L’énergie et la tech : le ciment d’une relation purement transactionnelle
Parlons franchement : la Russie est devenue la station-service de l'usine du monde. Depuis le sabotage des gazoducs Nord Stream, le pivot vers l'Est n'est plus un choix stratégique mais une nécessité vitale. Le gazoduc Force de Sibérie 1 tourne à plein régime et les discussions sur le second tronçon, qui devrait traverser la Mongolie, s'éternisent car Pékin sait qu'il est en position de force pour dicter ses prix. C'est ici que l'idée d'amitié s'efface devant le réalisme froid des contrats à long terme.

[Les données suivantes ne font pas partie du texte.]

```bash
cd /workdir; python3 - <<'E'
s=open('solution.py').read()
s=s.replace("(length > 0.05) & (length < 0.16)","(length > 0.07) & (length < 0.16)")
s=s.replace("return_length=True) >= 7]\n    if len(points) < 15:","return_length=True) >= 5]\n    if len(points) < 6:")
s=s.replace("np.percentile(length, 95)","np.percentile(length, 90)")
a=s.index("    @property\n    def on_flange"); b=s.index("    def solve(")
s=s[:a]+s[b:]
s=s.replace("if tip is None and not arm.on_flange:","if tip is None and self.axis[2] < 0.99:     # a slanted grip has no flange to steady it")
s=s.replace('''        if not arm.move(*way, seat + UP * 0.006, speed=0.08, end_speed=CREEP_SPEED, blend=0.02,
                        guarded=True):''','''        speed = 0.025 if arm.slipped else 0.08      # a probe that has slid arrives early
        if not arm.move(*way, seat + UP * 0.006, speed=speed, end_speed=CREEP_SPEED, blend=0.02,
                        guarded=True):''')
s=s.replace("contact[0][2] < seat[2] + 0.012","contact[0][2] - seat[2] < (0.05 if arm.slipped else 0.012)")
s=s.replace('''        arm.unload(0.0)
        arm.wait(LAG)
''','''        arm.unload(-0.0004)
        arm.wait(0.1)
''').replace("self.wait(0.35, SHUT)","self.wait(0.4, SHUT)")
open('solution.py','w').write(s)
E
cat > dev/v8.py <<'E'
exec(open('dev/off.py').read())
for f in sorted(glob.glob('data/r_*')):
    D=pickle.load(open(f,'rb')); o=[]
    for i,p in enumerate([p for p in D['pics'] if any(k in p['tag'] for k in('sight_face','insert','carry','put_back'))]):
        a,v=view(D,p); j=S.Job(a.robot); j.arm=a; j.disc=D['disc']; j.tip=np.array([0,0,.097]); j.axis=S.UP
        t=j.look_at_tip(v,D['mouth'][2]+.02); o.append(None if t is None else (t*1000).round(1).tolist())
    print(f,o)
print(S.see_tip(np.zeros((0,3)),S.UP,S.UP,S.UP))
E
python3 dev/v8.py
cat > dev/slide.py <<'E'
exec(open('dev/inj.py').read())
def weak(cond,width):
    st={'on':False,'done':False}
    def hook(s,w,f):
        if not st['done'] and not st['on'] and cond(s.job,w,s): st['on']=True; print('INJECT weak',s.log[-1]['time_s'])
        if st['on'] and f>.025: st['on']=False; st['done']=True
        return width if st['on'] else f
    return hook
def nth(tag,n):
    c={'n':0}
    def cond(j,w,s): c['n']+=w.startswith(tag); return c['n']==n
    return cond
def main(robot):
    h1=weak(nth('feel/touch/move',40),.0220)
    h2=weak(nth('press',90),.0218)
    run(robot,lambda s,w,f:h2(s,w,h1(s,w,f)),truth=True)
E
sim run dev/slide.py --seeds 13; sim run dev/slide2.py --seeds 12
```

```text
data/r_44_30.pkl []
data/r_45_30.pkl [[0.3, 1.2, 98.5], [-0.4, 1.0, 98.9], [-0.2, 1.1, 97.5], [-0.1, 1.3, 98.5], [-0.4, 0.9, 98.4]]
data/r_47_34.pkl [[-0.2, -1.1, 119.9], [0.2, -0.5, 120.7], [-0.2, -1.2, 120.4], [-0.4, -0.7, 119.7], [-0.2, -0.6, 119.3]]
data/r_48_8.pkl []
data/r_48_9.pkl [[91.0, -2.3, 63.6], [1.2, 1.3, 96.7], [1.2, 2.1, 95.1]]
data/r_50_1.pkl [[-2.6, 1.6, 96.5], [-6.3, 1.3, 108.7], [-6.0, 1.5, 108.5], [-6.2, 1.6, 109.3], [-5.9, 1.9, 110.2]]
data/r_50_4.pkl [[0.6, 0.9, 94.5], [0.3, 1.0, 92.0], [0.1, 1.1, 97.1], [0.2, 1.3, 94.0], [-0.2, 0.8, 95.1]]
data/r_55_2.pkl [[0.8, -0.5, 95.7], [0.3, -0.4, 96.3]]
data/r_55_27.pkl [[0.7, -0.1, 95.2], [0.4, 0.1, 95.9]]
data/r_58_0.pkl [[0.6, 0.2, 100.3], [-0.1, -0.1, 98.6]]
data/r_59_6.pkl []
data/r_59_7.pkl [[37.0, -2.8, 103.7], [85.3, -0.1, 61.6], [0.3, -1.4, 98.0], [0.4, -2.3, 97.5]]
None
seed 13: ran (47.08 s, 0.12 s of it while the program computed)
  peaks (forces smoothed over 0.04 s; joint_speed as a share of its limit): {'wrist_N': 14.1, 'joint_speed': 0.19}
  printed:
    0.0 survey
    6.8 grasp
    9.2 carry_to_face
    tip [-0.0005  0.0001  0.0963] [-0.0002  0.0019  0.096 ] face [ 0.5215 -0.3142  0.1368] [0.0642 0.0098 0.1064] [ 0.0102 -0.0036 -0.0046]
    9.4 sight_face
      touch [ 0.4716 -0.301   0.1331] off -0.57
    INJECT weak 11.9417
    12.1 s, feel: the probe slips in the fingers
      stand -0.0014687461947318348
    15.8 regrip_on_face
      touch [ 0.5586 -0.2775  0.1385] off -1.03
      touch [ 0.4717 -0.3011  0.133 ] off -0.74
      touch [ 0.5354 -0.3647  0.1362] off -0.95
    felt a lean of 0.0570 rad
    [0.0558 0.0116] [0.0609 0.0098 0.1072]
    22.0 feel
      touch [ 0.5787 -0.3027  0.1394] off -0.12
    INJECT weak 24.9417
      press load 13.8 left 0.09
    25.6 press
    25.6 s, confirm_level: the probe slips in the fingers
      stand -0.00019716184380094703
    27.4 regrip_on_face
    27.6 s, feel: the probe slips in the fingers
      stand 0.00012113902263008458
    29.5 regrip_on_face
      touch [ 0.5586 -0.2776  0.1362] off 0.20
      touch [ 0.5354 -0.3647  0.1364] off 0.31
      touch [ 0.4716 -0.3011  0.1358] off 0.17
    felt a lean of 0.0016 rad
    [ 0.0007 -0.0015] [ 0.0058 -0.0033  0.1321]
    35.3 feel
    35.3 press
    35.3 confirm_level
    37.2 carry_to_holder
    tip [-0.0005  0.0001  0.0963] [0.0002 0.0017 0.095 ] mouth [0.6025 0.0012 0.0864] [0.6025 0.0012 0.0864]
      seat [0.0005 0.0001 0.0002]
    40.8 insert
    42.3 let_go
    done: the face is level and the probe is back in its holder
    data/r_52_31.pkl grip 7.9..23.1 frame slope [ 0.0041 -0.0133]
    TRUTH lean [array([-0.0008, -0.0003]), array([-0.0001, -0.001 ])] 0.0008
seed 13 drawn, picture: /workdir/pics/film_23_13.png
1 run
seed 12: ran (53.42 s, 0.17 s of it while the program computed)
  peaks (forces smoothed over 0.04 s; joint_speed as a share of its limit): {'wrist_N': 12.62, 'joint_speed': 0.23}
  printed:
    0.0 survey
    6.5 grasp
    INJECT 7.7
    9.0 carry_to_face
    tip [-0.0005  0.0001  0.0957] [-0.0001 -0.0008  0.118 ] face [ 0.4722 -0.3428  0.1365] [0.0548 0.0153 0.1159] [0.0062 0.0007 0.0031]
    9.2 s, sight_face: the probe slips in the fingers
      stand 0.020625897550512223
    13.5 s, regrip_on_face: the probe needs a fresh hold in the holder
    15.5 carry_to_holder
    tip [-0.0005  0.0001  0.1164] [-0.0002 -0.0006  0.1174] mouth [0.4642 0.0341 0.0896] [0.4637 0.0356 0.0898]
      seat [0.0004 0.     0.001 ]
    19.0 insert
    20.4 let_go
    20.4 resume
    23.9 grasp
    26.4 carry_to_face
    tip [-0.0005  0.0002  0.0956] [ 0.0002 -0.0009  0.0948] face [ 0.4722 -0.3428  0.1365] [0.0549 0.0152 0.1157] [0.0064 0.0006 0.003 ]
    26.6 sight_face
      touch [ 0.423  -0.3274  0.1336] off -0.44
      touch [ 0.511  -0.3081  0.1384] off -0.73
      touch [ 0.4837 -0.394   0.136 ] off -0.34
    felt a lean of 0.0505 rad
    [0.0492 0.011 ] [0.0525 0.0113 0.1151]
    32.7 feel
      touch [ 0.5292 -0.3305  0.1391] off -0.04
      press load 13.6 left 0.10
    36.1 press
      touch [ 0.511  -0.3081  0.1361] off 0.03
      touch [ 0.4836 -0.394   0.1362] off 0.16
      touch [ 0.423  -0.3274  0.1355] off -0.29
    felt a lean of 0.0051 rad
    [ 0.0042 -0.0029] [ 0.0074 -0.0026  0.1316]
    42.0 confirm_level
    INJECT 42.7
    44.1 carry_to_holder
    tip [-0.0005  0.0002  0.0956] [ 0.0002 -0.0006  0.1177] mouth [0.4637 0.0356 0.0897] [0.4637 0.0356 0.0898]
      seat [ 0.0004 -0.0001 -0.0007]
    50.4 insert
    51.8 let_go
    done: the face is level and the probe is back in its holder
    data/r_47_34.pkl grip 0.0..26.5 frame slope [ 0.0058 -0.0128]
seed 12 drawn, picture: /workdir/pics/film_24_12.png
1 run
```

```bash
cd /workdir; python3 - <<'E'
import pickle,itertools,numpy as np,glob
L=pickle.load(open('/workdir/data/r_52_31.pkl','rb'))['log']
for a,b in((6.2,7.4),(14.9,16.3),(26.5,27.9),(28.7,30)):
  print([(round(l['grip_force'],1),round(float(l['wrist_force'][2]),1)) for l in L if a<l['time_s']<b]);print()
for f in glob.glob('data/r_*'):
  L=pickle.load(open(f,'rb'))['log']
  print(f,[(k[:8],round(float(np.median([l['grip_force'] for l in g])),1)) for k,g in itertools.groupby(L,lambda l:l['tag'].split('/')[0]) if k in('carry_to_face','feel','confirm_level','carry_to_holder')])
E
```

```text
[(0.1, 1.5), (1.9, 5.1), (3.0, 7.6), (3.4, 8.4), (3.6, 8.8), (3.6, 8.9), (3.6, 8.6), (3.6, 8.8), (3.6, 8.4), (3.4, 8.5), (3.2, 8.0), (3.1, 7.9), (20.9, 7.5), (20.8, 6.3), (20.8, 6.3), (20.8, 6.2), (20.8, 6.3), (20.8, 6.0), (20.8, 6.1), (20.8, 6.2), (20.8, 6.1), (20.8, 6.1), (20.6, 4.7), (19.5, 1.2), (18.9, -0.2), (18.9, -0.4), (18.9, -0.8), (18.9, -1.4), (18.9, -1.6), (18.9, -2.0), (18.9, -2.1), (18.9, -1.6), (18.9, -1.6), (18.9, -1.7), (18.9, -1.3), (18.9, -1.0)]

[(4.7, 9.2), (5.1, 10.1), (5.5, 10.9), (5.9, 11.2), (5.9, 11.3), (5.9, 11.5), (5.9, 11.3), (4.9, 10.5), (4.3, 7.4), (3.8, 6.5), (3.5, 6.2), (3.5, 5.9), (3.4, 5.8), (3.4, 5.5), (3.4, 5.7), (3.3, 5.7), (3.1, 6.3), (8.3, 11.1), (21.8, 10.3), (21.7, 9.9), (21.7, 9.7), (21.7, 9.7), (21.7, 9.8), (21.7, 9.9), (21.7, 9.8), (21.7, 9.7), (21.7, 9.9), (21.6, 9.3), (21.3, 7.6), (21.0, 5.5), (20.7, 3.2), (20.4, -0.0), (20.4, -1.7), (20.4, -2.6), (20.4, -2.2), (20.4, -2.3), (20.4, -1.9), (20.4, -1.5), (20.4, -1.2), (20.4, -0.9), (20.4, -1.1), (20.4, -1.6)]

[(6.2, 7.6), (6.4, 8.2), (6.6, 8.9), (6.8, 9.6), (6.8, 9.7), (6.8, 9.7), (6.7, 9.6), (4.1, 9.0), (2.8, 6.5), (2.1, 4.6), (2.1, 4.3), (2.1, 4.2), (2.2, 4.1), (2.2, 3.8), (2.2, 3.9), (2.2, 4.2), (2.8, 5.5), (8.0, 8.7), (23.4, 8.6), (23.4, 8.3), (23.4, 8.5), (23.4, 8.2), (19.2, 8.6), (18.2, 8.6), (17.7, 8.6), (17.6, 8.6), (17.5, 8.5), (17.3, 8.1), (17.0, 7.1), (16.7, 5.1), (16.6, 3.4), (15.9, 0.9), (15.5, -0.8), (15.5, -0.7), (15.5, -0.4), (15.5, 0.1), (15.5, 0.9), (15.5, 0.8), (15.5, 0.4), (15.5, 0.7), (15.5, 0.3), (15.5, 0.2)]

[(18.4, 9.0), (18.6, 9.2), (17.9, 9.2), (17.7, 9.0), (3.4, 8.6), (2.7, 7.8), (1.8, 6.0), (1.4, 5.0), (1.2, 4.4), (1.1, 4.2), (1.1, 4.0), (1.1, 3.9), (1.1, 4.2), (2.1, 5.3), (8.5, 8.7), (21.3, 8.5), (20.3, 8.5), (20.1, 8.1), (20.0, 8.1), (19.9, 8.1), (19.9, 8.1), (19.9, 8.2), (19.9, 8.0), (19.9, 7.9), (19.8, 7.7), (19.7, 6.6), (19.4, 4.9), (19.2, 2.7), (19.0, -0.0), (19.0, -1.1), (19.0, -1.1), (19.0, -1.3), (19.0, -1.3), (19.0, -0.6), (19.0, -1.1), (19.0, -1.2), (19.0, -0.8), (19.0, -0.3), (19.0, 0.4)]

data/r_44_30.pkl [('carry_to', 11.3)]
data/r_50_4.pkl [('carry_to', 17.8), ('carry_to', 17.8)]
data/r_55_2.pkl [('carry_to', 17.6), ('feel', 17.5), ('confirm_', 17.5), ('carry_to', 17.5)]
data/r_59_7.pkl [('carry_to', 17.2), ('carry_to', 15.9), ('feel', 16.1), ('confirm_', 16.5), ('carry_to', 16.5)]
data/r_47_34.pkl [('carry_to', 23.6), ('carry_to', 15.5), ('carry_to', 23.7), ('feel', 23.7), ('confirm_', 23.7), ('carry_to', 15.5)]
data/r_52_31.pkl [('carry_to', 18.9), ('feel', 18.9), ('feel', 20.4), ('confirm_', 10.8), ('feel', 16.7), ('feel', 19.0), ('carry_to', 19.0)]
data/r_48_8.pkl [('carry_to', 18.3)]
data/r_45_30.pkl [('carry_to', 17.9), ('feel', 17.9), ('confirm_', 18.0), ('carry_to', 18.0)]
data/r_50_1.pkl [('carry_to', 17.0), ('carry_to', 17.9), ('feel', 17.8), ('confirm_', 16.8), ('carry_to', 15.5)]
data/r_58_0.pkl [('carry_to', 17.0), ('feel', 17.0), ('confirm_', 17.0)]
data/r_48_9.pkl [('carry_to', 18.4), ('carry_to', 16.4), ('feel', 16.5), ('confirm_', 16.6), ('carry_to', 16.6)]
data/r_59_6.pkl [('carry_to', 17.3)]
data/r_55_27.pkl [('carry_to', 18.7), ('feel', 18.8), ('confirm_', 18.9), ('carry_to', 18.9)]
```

Le rouble et le yuan contre l’hégémonie du billet vert
La dédollarisation n'est plus un fantasme de forum altermondialiste. Aujourd'hui, plus de 90% des règlements commerciaux entre les deux pays se font en monnaies nationales. En utilisant le système CIPS chinois comme alternative au réseau bancaire mondial, Moscou s'achète une bouffée d'oxygène financière. Sauf que, et c'est là le piège, la Russie se retrouve désormais enfermée dans une "zone yuan", devenant ainsi captive des décisions de la Banque populaire de Chine. Un comble pour un pays qui prétend retrouver sa souveraineté totale.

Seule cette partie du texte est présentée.